The role of the CIO fundamentally changes from building the data centers and owning the servers to working with customers to choose best of breed applications, some on the CIO’s own servers, some as a service, some on a third-party platform. That approach yields the best of breed. It also fundamentally changes the role of the CIO to a broker and integrator of cloud-based applications.

This hybrid service delivery and multi-cloud model are becoming mainstream, with

  • The use of multiple cloud services increasing
  • Core applications increasingly being insourced
  • Greater growth in the use of third party data centers
  • The role of IT evolving to a service bureau function, delivering applications as a service bureau (aaSB)

The Network: The critical link in optimizing cloud service delivery

The hybrid or multi-cloud scenario depends on robust network connectivity to deliver the performance users expect and require. In fact, the role of the network becomes increasingly important with the move to multi-cloud or hybrid cloud environments. It changes from connecting users to data center based applications, to connecting users within the enterprise to any location, including customer and third party data centers, leading cloud providers, and software-as-a-service providers for non-core applications.

A networking or connectivity strategy for multi-cloud that delivers secure high-performance is essential. It must provide seamless access to multiple clouds, security and consistent application performance. For many CIOs today, the core of their connectivity strategy relies on the public Internet for the switch to access, and integration of all of their cloud applications, wherever they reside.

Unfortunately, there are inherent imperfections in that model: unpredictable throughput and latency; inadequate security; and less-than-optimal data control. For non-core or less sensitive applications, the Internet is completely acceptable. For carrying highly sensitive data such as customer information, billing and intellectual property, the public Internet probably is not the safest or most reliable option.

The Private, Secure, High-Performance Alternative

The market has a better way to connect the enterprise and all of its users to their cloud-based applications, with a private, secure, high performance network that circumvents the potential vulnerabilities of the public Internet. Ethernet, traditionally associated primarily with inside-the-enterprise networks, today is connecting multi-cloud applications together, and connecting them to the enterprise and ultimately, the end users. More and more, mid-sized and larger enterprise IT organizations are relying on Ethernet to connect them to leading cloud and platform providers.

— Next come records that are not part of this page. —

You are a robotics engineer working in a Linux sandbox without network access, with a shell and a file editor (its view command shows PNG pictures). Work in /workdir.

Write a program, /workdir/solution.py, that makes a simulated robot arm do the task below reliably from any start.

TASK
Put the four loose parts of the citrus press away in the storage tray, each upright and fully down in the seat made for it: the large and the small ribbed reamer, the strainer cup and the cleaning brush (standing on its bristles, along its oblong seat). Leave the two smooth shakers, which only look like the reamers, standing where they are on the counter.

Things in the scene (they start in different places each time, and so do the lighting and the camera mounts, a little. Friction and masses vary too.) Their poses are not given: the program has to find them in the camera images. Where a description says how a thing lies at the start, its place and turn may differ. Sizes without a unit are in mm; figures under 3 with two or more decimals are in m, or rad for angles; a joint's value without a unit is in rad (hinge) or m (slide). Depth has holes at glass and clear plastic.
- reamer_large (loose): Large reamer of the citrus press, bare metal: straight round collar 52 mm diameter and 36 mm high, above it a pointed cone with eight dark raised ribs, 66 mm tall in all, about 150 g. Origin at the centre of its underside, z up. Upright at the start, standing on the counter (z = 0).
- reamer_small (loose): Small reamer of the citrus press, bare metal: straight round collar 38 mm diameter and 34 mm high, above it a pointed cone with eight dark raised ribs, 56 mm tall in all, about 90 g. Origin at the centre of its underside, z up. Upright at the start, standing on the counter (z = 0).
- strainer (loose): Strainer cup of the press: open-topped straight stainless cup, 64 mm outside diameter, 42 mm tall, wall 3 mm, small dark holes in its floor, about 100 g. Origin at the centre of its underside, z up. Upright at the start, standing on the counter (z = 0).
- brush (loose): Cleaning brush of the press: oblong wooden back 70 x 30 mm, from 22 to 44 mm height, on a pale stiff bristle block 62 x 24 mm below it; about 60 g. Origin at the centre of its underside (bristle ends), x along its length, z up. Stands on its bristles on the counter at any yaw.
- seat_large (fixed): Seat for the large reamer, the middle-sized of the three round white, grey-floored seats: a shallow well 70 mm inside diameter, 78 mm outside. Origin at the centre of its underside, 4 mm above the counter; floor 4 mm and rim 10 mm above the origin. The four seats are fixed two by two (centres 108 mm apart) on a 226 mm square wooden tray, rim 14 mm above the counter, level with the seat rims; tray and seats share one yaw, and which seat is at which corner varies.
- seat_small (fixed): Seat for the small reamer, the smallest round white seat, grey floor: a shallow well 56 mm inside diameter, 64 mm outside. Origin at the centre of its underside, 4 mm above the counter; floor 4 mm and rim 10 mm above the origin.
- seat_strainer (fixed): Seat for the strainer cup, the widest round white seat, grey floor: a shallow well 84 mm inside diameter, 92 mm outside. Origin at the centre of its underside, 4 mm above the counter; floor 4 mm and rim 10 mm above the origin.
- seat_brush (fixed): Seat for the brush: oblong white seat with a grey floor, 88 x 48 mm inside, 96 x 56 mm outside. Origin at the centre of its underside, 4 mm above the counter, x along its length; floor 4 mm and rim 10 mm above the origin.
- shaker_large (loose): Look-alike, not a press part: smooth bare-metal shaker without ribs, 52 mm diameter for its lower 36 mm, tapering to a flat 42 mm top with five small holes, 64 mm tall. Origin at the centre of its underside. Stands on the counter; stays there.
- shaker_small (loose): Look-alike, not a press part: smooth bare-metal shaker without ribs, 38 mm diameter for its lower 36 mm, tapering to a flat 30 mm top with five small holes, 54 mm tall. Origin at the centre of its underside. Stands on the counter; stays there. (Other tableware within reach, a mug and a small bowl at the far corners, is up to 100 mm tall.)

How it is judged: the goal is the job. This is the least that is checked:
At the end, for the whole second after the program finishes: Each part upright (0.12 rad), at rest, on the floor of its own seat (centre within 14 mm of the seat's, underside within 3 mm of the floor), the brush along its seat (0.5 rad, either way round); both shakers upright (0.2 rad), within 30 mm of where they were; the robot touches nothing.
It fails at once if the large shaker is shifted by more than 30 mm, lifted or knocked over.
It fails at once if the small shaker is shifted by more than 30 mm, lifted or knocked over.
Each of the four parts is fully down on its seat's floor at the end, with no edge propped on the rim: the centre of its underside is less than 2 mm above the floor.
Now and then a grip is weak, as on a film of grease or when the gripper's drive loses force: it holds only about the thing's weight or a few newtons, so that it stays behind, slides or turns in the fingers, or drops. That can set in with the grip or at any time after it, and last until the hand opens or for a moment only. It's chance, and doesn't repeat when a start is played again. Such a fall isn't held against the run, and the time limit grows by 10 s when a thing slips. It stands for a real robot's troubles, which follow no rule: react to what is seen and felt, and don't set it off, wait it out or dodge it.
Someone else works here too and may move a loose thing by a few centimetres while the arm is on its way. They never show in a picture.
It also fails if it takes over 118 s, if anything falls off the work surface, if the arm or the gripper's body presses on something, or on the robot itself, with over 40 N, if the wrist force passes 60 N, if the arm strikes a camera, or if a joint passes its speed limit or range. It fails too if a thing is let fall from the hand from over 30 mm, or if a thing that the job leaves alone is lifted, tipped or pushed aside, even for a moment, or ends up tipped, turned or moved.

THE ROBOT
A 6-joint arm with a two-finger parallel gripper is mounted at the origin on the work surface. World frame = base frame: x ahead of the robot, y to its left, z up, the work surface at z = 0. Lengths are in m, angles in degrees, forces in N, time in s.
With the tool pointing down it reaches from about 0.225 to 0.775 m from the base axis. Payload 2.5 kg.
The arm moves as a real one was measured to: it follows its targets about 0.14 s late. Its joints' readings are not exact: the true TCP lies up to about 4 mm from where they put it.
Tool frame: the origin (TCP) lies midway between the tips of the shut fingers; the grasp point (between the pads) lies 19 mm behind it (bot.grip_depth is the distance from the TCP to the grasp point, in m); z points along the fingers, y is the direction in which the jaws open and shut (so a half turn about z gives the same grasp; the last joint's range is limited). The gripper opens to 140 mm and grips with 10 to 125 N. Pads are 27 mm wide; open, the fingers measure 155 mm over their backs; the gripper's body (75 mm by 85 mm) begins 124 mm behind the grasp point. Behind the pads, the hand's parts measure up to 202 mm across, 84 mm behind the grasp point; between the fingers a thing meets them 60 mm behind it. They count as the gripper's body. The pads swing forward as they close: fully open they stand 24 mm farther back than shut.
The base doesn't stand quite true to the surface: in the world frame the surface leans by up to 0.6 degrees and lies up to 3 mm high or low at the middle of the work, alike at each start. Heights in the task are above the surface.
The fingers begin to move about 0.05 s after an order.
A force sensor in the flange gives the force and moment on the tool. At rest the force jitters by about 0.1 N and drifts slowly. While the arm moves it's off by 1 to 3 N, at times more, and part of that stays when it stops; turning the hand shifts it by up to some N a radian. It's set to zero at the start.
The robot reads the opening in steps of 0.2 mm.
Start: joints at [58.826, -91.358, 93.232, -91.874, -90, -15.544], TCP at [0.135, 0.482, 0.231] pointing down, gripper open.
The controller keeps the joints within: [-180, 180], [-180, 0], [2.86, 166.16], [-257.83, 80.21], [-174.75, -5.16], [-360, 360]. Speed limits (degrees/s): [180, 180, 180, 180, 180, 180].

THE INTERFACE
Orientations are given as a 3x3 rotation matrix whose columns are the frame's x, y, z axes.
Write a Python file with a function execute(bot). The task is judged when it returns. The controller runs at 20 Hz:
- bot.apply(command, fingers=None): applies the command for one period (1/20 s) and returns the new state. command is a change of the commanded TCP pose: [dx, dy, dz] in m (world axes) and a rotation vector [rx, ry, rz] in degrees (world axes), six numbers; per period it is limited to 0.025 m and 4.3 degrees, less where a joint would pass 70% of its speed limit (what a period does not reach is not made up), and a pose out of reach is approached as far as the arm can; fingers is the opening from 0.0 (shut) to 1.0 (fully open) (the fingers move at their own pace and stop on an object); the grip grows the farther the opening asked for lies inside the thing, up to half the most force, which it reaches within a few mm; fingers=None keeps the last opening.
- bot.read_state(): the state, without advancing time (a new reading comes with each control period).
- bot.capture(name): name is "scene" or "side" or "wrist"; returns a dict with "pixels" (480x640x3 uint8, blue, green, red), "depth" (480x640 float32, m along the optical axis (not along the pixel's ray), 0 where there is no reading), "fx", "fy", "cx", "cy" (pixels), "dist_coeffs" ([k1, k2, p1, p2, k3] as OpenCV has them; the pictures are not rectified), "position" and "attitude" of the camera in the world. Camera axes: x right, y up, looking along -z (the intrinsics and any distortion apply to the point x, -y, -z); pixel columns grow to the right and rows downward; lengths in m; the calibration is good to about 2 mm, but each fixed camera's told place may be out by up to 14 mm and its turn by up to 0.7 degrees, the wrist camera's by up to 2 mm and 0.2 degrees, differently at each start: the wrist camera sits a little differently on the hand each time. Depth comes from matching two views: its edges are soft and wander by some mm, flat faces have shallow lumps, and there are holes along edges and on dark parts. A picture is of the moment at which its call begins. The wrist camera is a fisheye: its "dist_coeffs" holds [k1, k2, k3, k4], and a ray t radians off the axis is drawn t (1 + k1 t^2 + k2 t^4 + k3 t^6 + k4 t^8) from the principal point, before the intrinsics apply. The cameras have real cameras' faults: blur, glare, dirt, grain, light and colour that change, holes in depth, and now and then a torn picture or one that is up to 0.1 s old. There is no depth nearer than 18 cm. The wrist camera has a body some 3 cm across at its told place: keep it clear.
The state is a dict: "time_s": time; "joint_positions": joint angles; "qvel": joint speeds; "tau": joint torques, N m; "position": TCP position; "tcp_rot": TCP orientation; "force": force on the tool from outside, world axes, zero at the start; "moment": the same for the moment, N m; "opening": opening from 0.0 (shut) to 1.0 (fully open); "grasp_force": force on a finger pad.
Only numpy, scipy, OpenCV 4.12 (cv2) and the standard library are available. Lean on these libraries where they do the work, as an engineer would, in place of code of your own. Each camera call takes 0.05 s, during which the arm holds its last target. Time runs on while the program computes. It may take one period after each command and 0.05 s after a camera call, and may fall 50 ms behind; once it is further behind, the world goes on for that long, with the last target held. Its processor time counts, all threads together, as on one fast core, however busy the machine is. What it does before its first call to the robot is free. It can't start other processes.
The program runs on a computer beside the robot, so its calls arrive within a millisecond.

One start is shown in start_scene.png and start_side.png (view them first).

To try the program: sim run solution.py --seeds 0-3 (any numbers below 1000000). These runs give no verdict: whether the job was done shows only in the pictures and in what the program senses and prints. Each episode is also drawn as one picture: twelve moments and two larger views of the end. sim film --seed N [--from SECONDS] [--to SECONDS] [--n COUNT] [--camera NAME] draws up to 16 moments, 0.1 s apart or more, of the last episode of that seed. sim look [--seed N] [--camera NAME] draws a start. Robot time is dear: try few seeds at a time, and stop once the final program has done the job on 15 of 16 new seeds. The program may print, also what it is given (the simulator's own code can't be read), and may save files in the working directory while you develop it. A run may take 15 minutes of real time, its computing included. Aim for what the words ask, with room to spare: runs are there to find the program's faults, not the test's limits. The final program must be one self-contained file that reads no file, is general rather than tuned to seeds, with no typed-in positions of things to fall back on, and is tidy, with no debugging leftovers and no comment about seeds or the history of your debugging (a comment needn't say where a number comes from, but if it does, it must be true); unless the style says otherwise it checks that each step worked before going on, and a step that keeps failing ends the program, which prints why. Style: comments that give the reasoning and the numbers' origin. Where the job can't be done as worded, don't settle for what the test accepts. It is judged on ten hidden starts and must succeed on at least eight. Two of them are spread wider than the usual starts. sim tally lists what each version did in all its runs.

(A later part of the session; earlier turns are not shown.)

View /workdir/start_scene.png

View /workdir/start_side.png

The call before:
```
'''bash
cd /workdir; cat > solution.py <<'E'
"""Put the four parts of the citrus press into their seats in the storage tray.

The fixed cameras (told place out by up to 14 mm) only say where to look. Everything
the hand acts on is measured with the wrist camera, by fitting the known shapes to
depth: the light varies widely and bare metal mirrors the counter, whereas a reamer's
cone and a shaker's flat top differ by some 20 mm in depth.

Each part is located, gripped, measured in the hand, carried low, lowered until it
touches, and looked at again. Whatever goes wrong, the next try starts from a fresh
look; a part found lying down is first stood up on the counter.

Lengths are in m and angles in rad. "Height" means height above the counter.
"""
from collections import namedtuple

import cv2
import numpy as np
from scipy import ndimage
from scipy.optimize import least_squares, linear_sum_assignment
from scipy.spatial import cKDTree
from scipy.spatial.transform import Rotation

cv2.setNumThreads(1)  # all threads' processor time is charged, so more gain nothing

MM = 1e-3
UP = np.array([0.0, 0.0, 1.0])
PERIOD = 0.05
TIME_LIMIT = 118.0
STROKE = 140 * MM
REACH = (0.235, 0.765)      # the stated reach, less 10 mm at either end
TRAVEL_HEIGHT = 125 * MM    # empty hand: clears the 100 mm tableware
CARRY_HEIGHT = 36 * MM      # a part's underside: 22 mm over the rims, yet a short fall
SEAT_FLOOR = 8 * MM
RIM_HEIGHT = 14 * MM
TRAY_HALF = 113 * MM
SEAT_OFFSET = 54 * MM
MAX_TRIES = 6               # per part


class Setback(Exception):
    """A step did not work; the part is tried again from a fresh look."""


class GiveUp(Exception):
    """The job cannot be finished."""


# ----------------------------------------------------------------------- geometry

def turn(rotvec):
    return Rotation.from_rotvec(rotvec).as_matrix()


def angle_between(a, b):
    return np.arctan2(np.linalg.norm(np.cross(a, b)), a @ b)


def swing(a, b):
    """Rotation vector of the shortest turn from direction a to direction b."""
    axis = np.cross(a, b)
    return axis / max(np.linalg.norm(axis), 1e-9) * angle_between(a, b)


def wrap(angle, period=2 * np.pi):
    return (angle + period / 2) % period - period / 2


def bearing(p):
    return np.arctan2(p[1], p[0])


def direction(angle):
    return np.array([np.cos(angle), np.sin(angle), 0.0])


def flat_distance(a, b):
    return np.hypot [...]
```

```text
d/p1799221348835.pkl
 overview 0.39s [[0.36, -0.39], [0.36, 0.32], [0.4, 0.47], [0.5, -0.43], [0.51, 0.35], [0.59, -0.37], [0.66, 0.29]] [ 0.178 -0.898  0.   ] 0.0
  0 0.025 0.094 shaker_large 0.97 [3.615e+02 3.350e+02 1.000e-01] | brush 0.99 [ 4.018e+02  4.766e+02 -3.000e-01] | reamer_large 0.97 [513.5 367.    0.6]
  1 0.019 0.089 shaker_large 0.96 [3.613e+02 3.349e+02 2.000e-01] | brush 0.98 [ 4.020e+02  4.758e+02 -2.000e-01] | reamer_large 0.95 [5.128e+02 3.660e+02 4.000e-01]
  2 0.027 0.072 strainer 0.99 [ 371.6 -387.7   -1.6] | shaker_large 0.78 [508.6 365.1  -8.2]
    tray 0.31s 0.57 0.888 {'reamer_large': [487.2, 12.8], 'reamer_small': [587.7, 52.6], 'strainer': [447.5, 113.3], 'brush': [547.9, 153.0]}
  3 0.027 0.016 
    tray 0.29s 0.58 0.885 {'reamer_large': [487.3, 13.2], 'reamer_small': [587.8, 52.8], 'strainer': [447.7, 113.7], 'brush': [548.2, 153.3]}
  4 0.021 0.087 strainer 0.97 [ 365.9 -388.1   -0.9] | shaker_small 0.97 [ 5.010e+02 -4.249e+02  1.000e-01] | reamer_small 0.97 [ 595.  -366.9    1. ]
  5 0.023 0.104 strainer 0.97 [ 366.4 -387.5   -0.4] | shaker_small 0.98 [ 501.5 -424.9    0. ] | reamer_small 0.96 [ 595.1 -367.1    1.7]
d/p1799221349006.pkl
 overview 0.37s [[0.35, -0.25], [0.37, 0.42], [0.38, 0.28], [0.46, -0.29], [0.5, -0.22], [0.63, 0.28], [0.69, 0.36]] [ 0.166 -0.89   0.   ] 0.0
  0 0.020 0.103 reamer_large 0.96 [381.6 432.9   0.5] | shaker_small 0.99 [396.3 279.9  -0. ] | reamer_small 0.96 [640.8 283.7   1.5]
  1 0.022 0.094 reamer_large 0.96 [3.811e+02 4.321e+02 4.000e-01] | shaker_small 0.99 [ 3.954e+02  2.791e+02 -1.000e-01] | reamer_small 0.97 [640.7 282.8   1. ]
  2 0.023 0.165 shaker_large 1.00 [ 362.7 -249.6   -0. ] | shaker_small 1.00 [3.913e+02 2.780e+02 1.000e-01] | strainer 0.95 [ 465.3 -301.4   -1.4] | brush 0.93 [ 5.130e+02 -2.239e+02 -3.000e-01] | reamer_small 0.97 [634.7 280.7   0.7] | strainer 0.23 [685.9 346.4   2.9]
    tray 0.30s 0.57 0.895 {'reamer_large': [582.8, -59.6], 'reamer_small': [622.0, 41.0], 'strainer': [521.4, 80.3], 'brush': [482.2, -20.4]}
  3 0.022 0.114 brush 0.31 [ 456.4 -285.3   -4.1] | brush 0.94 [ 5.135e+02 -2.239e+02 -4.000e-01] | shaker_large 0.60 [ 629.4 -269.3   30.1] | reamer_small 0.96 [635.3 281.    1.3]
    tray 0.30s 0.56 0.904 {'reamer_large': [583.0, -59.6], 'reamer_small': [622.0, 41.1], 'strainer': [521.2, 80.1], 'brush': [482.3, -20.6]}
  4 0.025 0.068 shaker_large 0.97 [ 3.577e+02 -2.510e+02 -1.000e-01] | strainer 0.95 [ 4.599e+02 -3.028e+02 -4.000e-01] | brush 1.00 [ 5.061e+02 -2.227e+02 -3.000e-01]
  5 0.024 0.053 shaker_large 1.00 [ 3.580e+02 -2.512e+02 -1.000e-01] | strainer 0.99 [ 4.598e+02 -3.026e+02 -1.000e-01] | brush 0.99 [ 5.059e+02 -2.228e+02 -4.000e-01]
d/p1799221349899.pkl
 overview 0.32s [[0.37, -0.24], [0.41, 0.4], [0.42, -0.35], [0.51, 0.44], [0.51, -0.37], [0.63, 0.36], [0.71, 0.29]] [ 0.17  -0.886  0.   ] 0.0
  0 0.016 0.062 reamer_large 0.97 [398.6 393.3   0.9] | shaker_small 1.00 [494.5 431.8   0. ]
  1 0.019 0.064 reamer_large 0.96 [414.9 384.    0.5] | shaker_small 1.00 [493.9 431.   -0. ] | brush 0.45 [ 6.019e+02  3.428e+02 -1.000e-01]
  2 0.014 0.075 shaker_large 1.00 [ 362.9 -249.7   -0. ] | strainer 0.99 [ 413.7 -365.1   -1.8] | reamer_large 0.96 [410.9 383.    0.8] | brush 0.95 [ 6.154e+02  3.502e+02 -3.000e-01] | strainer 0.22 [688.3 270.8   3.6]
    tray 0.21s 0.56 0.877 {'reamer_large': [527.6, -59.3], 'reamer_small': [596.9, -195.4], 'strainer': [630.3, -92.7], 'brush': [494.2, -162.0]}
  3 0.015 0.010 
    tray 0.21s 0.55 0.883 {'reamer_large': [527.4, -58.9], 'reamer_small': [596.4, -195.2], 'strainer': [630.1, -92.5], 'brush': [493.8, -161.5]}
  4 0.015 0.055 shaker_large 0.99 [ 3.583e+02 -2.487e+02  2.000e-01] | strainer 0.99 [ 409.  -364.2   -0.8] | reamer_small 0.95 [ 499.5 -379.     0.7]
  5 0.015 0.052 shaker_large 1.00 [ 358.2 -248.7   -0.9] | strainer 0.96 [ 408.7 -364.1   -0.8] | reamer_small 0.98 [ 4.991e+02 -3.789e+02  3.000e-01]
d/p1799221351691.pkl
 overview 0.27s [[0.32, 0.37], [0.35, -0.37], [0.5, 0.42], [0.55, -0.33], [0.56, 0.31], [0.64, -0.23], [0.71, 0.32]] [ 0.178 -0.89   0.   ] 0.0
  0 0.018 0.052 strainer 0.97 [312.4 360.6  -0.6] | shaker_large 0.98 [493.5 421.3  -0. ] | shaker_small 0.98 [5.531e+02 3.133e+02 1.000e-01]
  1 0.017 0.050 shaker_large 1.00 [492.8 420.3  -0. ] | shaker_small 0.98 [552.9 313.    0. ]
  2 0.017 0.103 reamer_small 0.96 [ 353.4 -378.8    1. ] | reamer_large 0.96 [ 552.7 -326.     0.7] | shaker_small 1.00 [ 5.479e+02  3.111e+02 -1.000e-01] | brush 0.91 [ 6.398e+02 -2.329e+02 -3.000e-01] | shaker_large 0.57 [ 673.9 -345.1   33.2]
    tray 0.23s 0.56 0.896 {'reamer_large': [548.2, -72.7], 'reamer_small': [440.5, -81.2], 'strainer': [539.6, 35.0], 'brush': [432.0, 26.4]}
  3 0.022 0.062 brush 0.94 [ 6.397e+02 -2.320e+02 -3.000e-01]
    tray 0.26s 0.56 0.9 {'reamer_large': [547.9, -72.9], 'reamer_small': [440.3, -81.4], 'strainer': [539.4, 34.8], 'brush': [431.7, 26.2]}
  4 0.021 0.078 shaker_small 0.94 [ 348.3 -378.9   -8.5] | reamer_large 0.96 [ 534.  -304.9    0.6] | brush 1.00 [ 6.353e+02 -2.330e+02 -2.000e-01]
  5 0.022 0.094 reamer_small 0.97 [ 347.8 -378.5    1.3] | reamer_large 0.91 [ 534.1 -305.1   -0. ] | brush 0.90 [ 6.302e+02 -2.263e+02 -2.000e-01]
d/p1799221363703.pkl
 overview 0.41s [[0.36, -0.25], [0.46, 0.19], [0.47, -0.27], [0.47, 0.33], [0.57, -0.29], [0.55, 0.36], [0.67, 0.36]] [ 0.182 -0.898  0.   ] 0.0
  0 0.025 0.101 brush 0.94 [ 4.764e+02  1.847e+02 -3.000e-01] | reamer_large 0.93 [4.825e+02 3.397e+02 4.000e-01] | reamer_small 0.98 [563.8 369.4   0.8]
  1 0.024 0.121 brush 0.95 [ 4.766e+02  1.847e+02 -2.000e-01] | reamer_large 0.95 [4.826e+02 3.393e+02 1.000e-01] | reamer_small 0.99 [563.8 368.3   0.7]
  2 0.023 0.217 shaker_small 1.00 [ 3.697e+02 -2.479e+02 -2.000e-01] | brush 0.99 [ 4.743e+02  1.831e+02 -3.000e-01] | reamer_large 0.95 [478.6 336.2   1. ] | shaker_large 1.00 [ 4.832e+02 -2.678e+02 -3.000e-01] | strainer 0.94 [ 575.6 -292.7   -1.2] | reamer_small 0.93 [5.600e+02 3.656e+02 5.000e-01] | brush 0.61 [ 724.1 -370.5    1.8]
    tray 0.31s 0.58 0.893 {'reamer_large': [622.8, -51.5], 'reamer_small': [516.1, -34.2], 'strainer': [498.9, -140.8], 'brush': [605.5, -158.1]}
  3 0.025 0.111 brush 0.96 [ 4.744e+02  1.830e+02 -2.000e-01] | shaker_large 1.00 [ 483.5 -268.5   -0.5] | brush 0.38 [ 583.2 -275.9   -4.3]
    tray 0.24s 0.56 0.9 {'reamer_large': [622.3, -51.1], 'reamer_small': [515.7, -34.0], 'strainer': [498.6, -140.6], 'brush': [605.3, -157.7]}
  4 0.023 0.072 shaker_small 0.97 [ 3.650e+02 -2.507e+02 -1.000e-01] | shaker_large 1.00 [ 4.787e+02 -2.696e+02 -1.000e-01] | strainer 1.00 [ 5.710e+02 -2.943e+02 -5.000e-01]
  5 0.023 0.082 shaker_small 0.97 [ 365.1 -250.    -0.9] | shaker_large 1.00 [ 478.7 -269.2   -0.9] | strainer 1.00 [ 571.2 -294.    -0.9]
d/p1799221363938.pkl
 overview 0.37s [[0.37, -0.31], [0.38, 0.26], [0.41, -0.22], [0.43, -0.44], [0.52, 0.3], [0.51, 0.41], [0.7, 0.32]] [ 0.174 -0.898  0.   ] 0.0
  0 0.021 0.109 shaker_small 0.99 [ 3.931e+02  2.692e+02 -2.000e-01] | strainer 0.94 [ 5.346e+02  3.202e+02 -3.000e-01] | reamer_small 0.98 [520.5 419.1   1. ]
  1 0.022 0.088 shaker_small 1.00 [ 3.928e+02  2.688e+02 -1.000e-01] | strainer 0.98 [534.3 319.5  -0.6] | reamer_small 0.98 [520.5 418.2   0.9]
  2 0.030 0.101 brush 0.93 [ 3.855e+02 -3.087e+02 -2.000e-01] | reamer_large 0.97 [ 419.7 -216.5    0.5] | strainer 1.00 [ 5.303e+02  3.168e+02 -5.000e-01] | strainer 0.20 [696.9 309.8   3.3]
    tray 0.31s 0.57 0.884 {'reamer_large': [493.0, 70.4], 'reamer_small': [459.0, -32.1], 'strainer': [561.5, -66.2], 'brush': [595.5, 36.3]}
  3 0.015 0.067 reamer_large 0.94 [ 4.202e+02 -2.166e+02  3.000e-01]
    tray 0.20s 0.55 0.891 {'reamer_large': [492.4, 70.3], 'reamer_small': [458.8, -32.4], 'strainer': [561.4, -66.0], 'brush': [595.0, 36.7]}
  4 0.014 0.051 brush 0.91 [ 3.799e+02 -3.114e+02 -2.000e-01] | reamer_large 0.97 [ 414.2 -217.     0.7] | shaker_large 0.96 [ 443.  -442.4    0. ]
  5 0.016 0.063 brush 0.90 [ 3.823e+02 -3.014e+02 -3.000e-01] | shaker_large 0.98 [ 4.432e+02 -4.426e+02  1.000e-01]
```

Ethernet networks are elastic and direct, and they deliver better security, performance and reliability than the public Internet. Plus, they are available with the backing of service level agreements, providing a valuable additional layer of confidence and security.

The Need for Standards

The absence of clear industry standards has restrained the ability to connect networks to cloud providers in a repeatable, scalable method, a hindrance that the organization OpenCloud Connect is now addressing. This industry organization of market-leading cloud service providers, network service providers, equipment manufacturers, system integrators and software developers is focused on facilitating the $200 billion cloud services market through open standards development. OpenCloud Connect aims to accelerate the use of standardized, open interfaces to make cloud services easier, faster, more secure and affordable to deploy and manage.

Today’s CIO is increasingly positioned as a strategic partner to the business, on an equal footing to other C-level positions within the organization, and they are also expected to move fast—at the speed of business.